Looking very beautiful and graceful as she ran, it’s hard to believe that this was once a “street girl” with a bad attitude who dressed and acted like a boy. That this was the same person who, growing up in a house where peace was non-existent, pulled a knife on her sister with the intention of killing her, before pulling it on herself. It’s hard to believe that this was the same Venetia who fought security guards and beat up a girl to a pulp.
Could it really be the same Venetia who was renowned for exhibiting one of the worst behaviours in school, swearing and fighting teachers? Who when life handed her lemons, instead of making lemonades, she smashed them up along with anyone else who came her way. Could it really be that this was the same suicidal self-harmer who is now a respected member of society? It’s unbelievable, yet true.
She said, “I wasn’t someone you wanted to get on the wrong side of. My childhood was rocky at best. My sister and I were taken into foster care because of the domestic violence my mum went through and we had to keep on relocating to different homes because of her violent ex-husbands. This was very frustrating for me and it became the problem of everyone who came in contact with me because of the anger and hate I carried inside—it didn’t take much for me to lose my temper. I even changed my personality and became like a boy and was very rough. Also carrying all that hate didn’t make me a happy person, and so I was very depressed and contemplated suicide many times.”
As I look through the pictures of her in the Olympic torch relay, I can’t help but smile thinking of the transformation this once menace to society underwent, but at the same time wonder how such a drastic change came about. How could this former hell-raiser be today an inspiration, with nothing but praise from her peers and community? With a smile on her face she told me, “There are times when I can’t believe it either because I was really in a dark place some years ago, with the wrong friends and the wrong attitude. I remember one day I went crazy at home and pulled a knife on my sister. It was as though something snapped inside of me. I lost all control and really wanted to kill her. Then realising that I couldn’t kill her, I pulled the knife on myself because I believed that no one would care if I were dead. I was only able to come out of that dark hole when my mum brought me to the UCKG HelpCentre. There, the emphasis is on the practical application of faith, rather than formal religion, and this struck a chord with me. I later joined the Youth Group (VYG) and, upon hearing the message of change, I wanted to become new. So when a Campaign of Israel was later announced, I took my envelope, with one request: a brand-new me. Through the messages in the meeting, I learnt how to trust God and gradually I lost my anger. I received the seal of the Holy Spirit and underwent a complete character makeover.”

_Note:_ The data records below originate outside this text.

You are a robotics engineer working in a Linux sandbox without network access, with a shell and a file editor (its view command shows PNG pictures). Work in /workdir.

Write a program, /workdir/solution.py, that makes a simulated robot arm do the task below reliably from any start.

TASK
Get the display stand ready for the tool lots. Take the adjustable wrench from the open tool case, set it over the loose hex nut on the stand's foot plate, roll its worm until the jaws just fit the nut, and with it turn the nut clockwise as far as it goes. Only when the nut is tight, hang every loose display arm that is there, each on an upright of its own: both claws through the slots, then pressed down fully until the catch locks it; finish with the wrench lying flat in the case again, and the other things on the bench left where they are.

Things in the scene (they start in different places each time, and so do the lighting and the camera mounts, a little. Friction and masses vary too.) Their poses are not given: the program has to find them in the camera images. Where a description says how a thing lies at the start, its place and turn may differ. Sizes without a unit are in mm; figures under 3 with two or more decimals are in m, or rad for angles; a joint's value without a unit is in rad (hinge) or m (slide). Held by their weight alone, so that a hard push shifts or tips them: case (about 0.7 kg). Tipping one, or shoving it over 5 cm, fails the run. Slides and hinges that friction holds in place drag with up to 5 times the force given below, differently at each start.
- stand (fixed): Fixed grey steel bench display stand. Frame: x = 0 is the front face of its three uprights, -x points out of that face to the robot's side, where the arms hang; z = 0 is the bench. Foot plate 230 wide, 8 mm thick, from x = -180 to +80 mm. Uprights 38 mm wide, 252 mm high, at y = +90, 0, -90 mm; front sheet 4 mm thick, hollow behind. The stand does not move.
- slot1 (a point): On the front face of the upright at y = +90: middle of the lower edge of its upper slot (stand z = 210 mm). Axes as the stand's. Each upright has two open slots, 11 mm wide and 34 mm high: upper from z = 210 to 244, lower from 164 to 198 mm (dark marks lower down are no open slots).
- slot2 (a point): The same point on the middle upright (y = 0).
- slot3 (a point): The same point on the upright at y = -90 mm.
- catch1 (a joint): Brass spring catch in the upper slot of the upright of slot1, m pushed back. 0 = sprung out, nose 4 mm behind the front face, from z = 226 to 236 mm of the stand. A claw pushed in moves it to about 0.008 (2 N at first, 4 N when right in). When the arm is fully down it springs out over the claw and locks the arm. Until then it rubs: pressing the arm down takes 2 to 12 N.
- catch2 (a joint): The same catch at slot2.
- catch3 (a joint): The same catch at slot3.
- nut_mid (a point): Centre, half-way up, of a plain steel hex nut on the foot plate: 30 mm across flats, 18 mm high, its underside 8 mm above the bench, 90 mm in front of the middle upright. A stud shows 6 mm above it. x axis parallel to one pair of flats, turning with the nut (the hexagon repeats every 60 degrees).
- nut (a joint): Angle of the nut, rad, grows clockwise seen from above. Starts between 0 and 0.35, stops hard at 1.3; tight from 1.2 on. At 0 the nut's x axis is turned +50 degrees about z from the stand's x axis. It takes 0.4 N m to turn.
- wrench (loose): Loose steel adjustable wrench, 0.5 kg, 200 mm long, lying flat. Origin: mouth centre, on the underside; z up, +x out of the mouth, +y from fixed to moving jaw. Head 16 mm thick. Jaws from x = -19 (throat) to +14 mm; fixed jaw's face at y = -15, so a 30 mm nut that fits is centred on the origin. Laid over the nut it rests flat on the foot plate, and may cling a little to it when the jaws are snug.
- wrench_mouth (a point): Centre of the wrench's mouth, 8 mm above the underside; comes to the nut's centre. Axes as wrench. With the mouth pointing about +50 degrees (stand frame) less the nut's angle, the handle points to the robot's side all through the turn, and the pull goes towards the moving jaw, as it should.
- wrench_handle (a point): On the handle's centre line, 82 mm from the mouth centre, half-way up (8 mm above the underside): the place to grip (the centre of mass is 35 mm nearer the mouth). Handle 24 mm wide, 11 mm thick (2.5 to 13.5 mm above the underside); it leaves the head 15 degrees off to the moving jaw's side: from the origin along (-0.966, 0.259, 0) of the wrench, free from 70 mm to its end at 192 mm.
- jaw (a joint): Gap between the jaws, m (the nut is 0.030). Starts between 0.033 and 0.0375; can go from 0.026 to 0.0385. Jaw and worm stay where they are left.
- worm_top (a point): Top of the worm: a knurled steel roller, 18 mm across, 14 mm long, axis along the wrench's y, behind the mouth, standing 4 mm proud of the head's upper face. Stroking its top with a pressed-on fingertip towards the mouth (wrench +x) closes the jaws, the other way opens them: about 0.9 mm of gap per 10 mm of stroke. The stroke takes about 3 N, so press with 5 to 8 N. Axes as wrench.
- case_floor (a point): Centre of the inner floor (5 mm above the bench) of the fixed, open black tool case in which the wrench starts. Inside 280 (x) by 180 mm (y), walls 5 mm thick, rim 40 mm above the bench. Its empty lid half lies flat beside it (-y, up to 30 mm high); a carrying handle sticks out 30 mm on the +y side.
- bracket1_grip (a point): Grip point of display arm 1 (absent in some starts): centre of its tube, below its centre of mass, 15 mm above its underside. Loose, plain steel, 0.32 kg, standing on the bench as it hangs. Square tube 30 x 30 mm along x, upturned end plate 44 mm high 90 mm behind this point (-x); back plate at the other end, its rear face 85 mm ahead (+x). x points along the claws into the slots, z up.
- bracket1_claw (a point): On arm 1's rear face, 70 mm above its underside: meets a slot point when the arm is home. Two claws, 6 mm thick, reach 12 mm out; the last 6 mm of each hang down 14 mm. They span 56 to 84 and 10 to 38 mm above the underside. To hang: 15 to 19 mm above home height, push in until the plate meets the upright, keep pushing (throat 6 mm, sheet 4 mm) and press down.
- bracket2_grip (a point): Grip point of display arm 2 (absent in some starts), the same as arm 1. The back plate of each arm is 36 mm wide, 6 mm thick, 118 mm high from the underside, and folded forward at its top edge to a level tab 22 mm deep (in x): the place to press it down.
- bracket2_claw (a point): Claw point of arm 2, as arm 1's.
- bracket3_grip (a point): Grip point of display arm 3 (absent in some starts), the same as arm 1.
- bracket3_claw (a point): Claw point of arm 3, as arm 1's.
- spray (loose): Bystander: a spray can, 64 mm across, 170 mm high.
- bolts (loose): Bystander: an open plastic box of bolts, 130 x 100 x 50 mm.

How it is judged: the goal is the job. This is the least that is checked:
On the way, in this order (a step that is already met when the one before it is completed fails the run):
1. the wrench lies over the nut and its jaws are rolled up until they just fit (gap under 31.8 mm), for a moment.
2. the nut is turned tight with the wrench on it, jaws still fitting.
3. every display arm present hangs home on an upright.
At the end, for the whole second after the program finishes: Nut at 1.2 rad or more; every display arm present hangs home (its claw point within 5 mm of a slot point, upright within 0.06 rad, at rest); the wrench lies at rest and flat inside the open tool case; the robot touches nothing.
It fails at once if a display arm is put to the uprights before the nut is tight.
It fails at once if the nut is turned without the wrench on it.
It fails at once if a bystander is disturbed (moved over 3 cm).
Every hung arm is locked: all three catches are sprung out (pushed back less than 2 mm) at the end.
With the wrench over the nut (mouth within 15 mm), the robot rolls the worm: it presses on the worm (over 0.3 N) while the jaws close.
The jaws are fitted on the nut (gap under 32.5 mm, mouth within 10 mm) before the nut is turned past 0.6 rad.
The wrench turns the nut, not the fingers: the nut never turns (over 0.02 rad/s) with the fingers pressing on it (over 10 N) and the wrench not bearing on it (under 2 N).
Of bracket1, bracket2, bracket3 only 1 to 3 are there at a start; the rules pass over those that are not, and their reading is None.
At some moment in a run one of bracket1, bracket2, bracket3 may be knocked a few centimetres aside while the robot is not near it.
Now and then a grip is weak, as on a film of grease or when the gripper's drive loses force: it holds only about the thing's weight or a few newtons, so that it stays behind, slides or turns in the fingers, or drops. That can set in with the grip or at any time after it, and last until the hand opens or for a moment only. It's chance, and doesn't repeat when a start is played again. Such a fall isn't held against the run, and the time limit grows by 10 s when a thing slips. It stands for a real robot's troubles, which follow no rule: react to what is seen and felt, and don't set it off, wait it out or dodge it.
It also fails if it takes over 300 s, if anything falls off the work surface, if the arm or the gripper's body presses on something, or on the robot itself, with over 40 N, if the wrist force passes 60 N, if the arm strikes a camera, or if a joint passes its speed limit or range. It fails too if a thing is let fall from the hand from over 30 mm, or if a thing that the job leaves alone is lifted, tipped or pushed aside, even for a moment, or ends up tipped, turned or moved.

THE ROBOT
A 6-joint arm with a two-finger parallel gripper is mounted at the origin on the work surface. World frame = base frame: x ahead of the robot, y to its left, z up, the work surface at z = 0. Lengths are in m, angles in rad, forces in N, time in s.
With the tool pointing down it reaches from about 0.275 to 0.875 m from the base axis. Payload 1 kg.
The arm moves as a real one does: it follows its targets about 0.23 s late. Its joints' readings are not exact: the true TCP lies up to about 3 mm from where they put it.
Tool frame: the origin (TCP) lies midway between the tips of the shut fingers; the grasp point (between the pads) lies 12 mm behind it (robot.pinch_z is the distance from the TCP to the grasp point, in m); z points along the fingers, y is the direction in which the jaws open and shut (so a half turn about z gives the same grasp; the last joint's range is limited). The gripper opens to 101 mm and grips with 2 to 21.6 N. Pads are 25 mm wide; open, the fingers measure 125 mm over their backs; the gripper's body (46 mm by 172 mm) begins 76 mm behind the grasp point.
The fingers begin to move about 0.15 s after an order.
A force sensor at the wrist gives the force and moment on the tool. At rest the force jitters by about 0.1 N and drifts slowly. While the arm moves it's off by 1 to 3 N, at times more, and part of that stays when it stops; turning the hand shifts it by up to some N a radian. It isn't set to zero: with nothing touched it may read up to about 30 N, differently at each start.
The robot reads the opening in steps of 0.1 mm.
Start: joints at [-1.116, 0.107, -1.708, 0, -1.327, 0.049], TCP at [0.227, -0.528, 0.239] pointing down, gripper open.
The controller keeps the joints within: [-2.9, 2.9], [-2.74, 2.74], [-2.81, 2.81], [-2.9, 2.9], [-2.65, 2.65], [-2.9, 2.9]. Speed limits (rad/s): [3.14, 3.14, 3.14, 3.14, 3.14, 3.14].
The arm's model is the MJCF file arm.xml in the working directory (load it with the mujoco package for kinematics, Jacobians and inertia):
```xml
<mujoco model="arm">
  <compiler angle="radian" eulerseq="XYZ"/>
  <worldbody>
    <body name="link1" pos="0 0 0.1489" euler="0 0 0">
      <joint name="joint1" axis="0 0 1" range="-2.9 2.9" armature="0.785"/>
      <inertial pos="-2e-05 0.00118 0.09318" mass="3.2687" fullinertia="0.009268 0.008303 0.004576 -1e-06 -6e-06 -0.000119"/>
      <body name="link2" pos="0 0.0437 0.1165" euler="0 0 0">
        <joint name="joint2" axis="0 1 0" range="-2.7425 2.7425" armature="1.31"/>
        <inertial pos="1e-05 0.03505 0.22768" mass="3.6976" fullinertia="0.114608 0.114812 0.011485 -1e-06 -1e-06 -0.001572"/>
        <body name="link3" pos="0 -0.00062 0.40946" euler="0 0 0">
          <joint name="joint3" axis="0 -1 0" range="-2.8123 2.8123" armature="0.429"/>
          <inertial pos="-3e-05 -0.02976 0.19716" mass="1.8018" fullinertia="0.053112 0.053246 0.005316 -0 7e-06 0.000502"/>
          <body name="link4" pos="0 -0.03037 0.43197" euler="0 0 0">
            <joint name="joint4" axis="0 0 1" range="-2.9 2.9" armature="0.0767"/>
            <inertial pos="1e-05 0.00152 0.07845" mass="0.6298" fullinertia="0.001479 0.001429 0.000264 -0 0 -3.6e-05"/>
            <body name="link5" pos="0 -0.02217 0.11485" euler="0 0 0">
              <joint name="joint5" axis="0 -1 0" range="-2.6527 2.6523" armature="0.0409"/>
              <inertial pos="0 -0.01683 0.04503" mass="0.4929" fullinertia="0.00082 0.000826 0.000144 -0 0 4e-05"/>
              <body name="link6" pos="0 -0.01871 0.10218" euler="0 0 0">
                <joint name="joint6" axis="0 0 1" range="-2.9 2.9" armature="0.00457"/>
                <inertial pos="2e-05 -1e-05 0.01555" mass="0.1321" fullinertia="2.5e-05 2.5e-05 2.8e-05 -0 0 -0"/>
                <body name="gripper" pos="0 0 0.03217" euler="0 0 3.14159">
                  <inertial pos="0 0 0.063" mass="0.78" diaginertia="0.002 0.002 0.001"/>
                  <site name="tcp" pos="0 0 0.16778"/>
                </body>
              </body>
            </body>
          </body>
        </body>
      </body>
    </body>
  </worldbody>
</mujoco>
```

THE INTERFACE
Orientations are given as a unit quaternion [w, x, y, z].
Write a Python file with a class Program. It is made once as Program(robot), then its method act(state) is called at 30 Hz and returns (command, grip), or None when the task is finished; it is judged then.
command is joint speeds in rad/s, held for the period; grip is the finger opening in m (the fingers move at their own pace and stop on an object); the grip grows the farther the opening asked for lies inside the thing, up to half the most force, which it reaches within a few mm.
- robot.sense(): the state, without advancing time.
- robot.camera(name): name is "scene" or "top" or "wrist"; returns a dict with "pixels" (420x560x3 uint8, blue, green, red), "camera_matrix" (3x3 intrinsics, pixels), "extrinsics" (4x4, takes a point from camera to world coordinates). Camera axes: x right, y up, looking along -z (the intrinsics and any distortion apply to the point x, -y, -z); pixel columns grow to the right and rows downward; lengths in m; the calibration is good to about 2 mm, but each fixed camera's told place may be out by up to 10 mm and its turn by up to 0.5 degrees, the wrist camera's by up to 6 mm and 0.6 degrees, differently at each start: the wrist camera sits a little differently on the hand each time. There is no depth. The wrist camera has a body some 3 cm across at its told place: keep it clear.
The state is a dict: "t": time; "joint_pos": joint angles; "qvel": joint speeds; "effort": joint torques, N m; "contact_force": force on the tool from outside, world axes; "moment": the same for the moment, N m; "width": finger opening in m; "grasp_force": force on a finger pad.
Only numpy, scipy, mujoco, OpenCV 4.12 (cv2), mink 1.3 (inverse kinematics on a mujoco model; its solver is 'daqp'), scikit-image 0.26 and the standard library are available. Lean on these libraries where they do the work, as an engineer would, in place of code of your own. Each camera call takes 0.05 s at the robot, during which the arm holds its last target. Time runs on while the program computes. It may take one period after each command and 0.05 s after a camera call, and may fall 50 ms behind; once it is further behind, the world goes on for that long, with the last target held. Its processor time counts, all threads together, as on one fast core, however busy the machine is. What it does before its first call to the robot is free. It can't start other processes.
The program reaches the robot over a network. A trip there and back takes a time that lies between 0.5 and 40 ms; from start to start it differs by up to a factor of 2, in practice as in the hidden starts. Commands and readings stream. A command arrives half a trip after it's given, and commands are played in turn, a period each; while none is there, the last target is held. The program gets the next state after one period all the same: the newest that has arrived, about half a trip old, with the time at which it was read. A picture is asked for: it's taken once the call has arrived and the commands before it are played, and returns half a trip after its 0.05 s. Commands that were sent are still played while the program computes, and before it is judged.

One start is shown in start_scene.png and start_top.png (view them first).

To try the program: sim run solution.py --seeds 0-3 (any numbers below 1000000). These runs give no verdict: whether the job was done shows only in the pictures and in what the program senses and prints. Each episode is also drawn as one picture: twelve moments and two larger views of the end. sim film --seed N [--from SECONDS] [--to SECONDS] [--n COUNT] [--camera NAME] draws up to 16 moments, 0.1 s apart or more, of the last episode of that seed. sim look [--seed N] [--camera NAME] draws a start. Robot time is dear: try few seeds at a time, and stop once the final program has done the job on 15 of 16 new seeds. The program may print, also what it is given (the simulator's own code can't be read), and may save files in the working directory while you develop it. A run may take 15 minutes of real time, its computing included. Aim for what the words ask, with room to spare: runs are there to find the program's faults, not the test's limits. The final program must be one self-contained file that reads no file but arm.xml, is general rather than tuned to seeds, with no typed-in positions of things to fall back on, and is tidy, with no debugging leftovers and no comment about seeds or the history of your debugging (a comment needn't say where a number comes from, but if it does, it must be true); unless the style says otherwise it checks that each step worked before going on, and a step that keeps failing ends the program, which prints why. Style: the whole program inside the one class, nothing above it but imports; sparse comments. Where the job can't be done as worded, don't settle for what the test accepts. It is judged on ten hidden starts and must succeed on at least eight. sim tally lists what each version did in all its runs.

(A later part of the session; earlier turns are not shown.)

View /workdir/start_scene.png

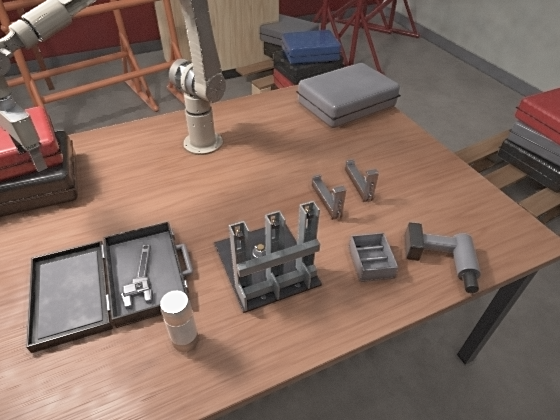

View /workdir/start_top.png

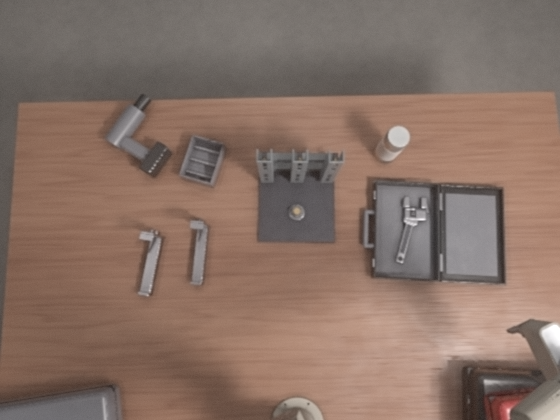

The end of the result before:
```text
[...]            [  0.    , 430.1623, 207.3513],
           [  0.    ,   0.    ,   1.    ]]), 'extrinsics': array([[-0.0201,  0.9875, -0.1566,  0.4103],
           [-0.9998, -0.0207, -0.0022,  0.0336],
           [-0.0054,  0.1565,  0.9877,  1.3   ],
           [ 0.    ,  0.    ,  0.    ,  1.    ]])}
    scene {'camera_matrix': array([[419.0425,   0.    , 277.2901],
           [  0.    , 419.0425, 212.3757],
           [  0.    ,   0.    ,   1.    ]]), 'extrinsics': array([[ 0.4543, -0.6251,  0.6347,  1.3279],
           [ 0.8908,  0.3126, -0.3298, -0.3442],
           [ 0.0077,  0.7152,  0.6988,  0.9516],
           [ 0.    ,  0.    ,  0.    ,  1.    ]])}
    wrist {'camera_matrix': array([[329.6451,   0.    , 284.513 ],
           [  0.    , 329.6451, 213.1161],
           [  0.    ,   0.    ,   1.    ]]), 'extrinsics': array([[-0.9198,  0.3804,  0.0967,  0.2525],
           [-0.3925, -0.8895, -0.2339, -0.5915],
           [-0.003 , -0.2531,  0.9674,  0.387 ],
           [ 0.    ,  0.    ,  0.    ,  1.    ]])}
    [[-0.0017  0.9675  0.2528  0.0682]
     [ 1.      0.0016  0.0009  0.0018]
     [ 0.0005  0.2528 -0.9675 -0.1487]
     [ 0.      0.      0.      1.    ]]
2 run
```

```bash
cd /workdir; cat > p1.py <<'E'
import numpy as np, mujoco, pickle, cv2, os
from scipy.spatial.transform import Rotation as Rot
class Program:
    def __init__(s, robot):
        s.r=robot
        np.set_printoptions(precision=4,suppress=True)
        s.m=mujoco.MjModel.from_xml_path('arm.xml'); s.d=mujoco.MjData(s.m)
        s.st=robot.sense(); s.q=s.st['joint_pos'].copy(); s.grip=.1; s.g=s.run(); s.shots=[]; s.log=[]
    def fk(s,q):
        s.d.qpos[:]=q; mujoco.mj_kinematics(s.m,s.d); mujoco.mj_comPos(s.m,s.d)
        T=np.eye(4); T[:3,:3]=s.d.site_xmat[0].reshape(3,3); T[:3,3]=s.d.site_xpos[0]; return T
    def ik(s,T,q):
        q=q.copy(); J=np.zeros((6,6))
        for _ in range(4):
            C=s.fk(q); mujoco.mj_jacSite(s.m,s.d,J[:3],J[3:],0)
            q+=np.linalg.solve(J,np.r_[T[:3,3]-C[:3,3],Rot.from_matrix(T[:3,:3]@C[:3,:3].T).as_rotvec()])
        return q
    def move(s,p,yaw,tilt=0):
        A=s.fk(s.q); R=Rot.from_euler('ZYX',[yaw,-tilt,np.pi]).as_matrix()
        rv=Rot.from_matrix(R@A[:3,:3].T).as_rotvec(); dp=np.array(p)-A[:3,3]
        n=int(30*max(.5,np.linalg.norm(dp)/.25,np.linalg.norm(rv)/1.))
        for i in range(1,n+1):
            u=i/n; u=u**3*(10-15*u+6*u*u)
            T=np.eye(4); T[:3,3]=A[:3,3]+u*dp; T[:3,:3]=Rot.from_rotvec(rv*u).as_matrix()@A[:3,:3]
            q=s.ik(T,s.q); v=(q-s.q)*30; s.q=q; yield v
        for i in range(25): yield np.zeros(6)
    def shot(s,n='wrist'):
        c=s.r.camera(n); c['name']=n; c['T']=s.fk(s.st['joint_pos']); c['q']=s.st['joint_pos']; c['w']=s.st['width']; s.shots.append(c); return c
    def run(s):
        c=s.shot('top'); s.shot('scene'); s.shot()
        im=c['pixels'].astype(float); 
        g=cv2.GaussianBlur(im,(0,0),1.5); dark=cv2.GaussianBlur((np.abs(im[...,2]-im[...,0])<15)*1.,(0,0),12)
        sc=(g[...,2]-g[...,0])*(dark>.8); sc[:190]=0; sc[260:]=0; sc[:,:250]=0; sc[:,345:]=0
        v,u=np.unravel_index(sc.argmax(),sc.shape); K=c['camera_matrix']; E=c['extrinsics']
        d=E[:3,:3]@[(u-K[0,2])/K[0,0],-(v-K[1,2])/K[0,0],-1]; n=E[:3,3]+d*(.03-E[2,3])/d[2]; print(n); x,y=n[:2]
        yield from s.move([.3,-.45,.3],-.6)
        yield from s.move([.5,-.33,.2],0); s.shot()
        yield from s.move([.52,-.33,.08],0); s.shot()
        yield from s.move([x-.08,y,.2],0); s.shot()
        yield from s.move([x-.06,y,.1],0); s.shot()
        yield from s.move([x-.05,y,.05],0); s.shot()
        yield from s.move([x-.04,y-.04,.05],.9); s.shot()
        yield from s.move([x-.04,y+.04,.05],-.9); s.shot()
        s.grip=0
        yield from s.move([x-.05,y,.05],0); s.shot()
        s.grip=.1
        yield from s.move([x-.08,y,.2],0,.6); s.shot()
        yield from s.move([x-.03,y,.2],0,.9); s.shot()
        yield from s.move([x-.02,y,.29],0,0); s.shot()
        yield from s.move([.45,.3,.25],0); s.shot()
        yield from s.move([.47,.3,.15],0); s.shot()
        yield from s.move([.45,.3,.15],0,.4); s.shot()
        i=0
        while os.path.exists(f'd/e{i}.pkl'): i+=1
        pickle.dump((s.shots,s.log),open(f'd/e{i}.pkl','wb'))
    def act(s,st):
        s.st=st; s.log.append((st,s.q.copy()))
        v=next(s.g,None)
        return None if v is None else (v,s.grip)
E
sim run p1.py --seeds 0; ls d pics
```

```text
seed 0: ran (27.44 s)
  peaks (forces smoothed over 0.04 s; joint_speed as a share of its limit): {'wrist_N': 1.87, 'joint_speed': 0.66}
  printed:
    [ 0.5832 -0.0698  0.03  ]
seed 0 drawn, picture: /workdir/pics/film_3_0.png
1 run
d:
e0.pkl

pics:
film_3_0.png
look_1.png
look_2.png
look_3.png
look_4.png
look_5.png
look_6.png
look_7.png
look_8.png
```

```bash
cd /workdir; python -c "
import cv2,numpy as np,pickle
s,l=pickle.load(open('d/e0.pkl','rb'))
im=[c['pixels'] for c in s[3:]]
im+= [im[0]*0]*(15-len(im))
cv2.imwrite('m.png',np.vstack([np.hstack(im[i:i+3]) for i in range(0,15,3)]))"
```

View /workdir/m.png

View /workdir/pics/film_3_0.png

Well, it’s safe to say that Venetia is brand-new. Nominated to carry the torch by the local authority, her optimism, patience and non-judgemental approach when helping the old and young is what got her noticed. Today, she is an outstanding youth leader who is studying for a professional qualification. She is a humble, caring, giving, forward-thinking and mature young lady who, along with studying, works and runs a football club for underprivileged 12 to 16-year-olds. Truly inspirational!